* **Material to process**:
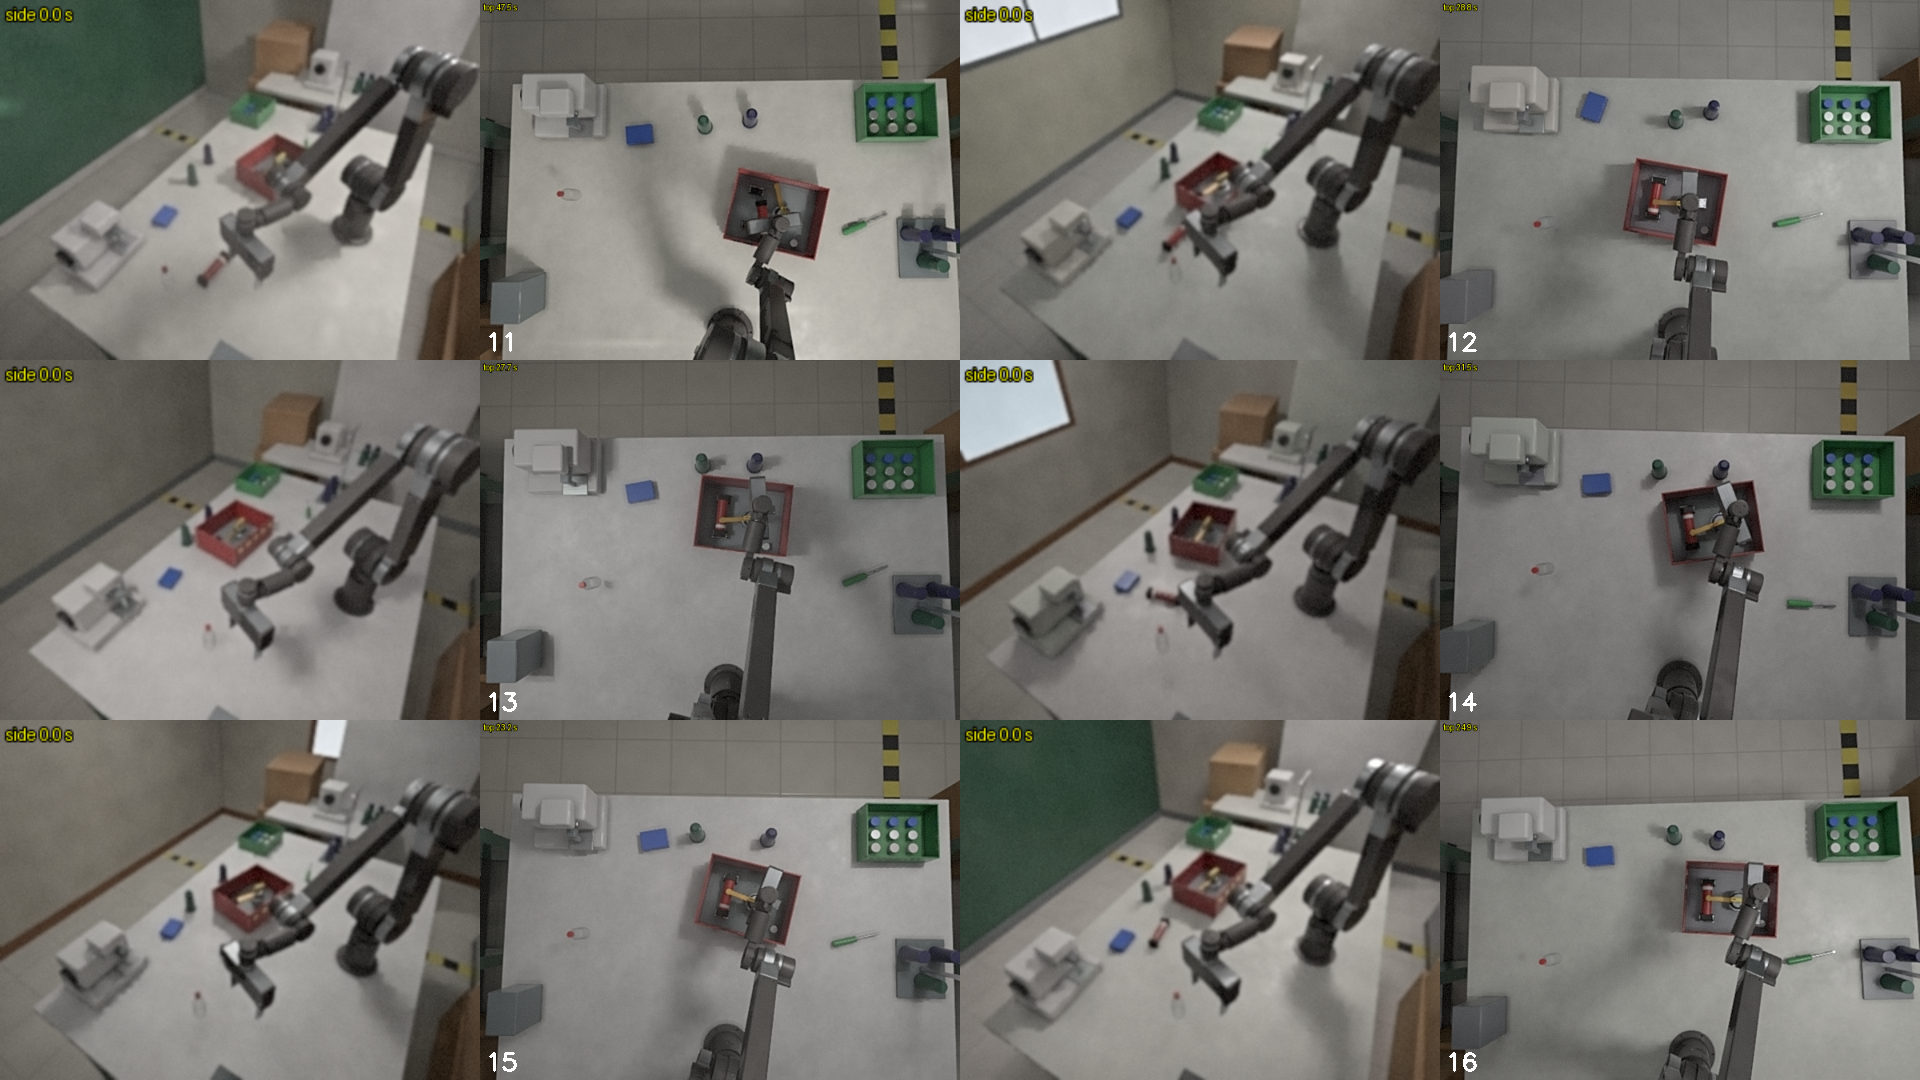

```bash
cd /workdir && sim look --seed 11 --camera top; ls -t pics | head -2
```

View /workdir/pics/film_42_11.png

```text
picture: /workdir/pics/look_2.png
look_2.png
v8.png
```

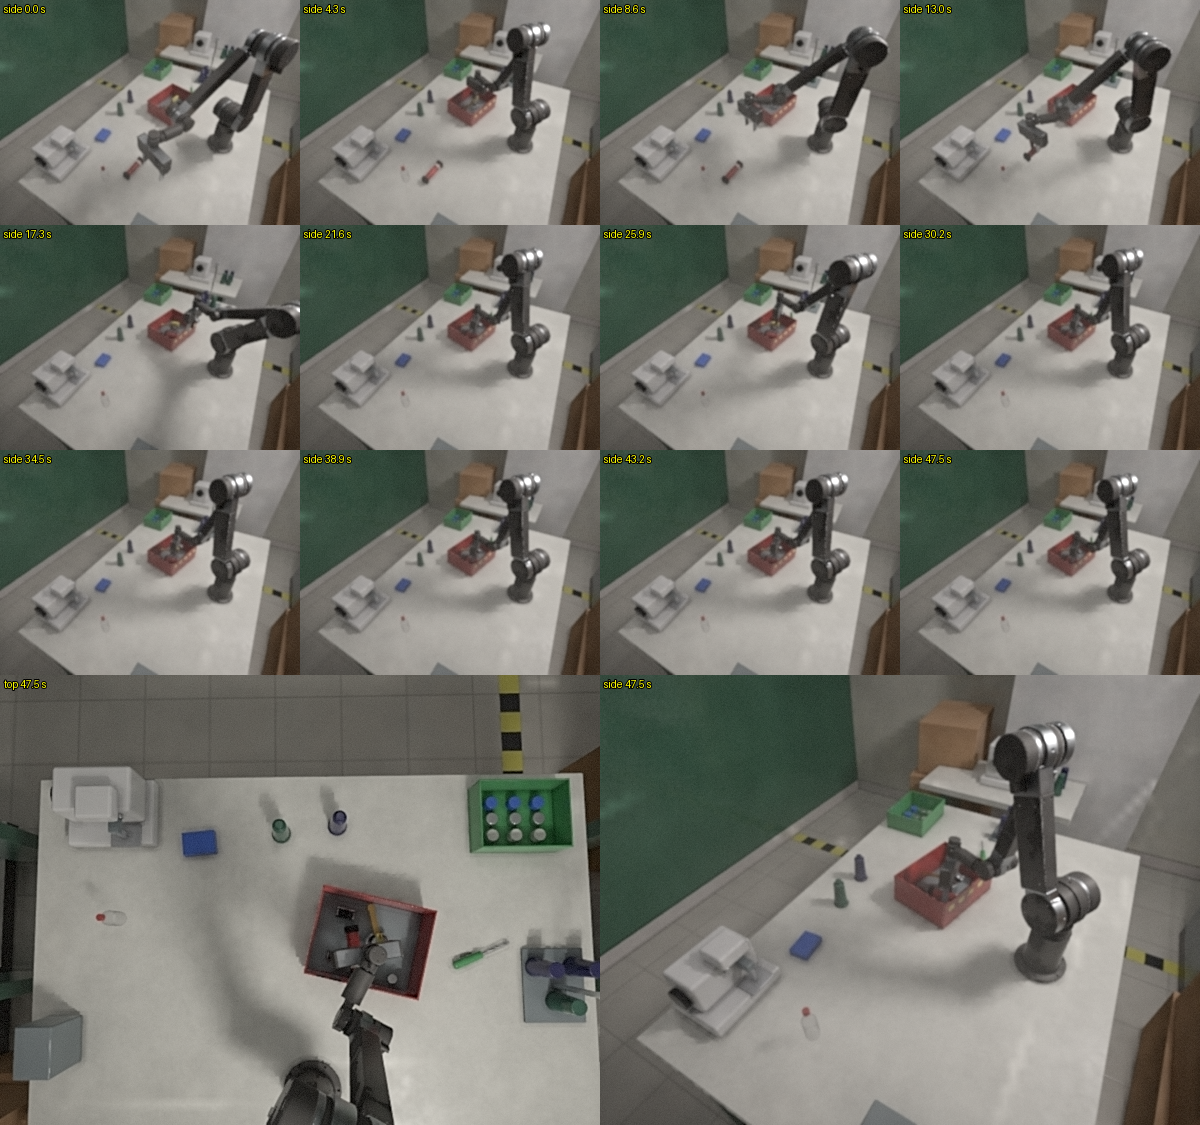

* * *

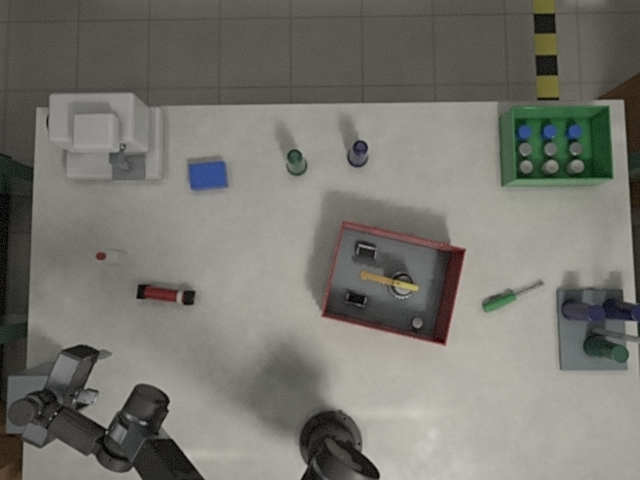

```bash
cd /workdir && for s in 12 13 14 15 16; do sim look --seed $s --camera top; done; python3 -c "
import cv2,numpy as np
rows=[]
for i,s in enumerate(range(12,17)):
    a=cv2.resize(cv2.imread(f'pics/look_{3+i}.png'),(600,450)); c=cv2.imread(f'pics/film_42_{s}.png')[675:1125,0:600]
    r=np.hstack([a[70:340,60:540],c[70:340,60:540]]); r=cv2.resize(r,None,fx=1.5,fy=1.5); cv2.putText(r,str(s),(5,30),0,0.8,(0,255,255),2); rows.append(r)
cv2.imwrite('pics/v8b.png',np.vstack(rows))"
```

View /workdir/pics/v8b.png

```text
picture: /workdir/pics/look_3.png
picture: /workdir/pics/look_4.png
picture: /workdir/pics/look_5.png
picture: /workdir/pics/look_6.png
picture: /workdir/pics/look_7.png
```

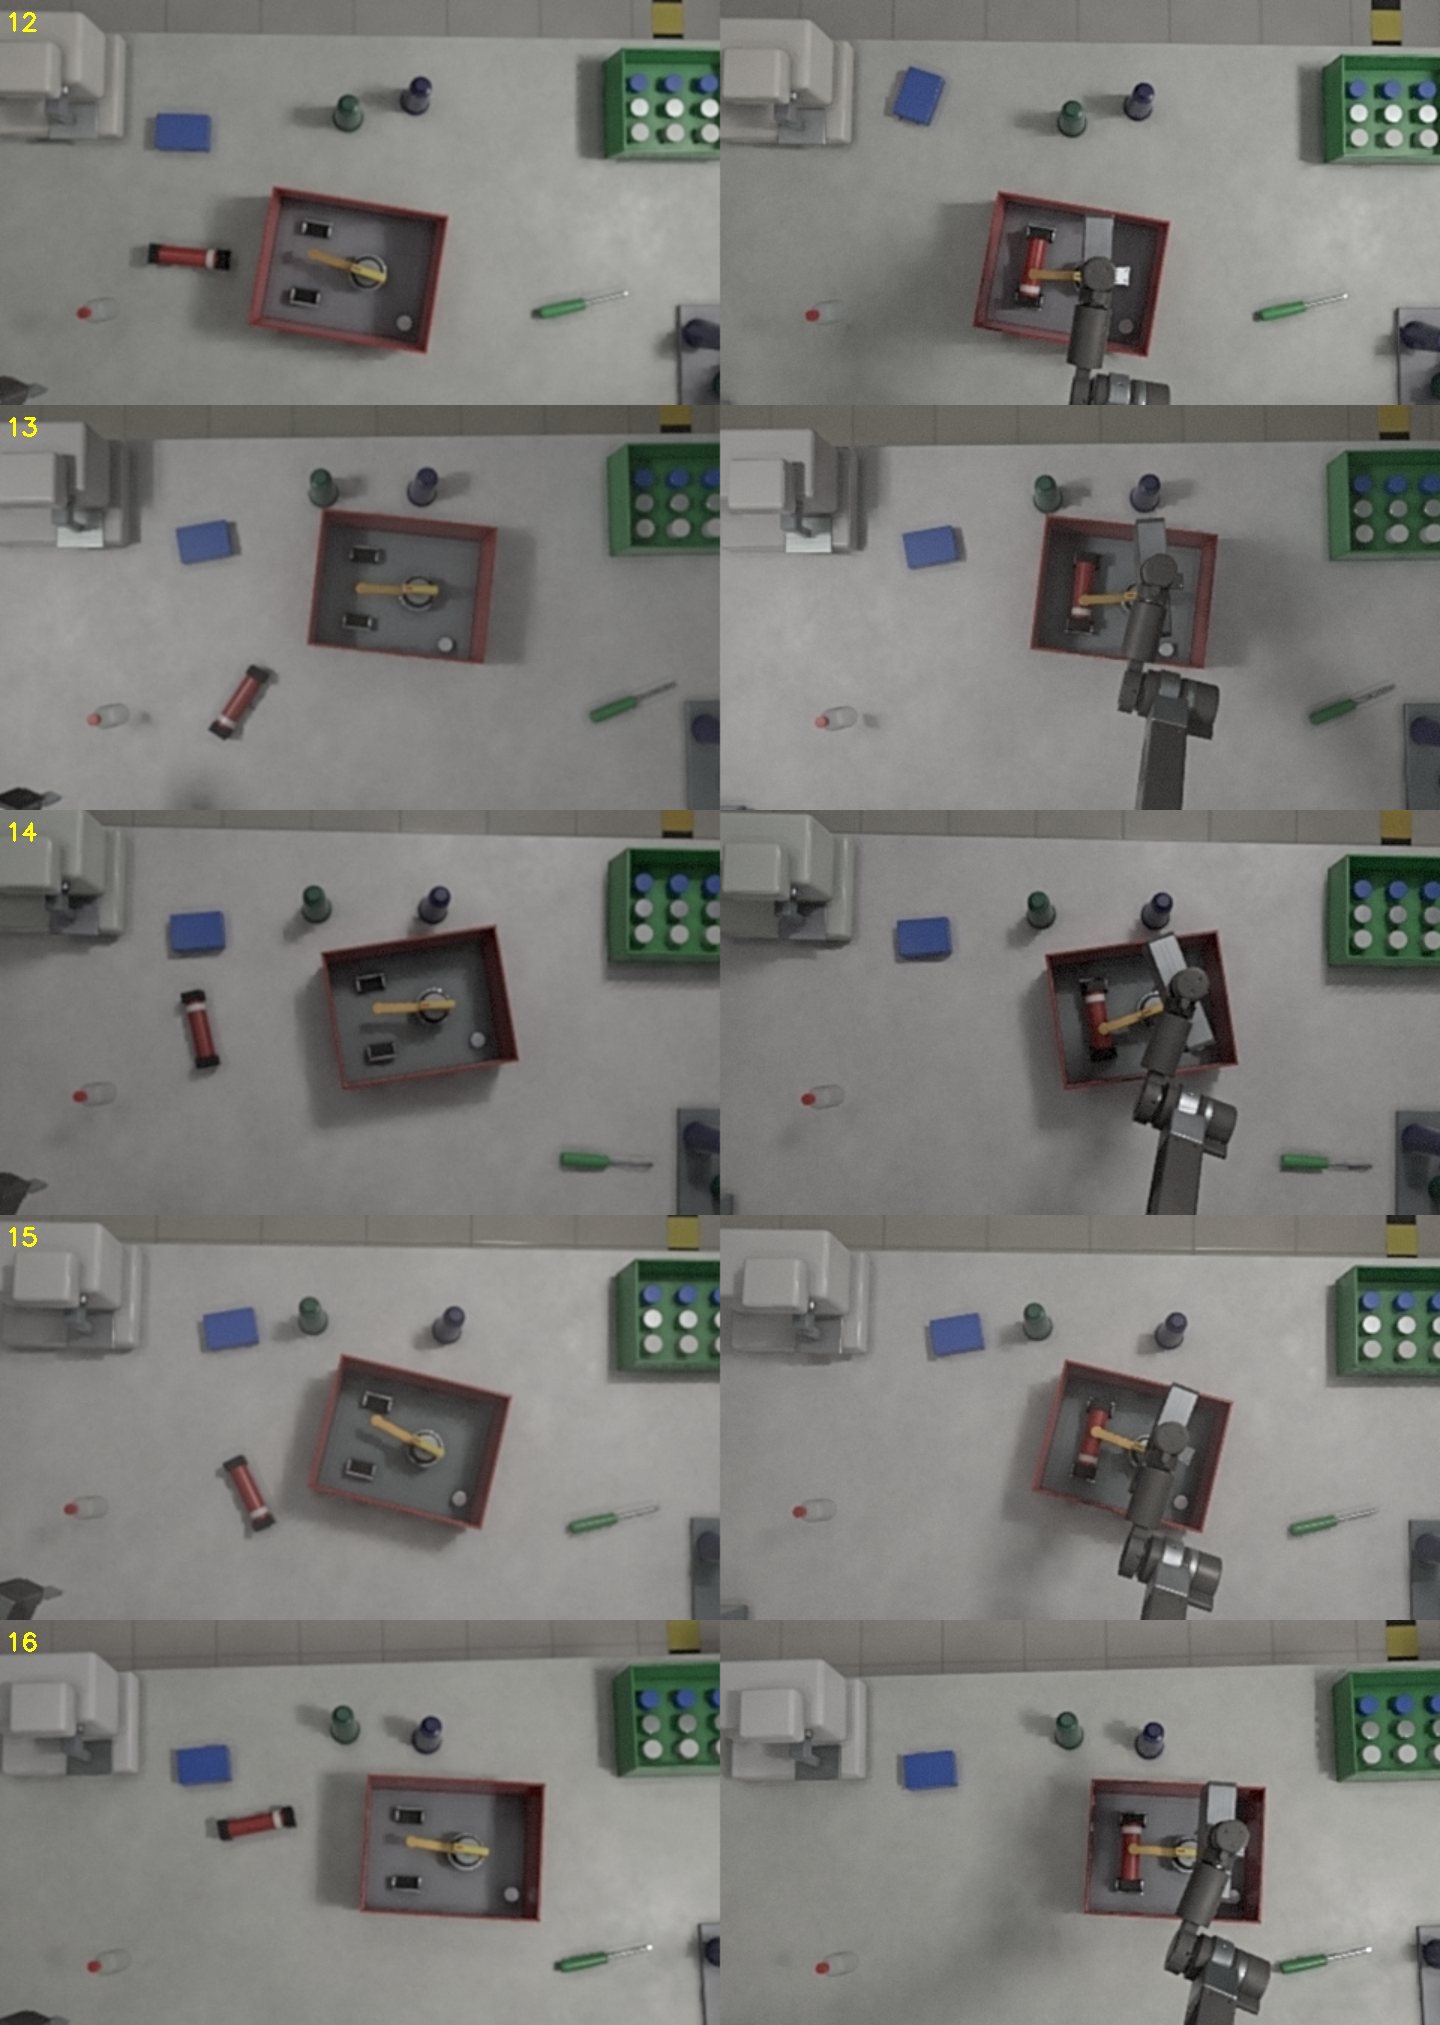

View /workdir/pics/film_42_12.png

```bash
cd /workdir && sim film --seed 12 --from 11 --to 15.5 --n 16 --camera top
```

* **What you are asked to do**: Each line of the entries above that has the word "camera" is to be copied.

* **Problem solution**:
cd /workdir && sim look --seed 11 --camera top; ls -t pics | head -2
cd /workdir && for s in 12 13 14 15 16; do sim look --seed $s --camera top; done; python3 -c "
cd /workdir && sim film --seed 12 --from 11 --to 15.5 --n 16 --camera top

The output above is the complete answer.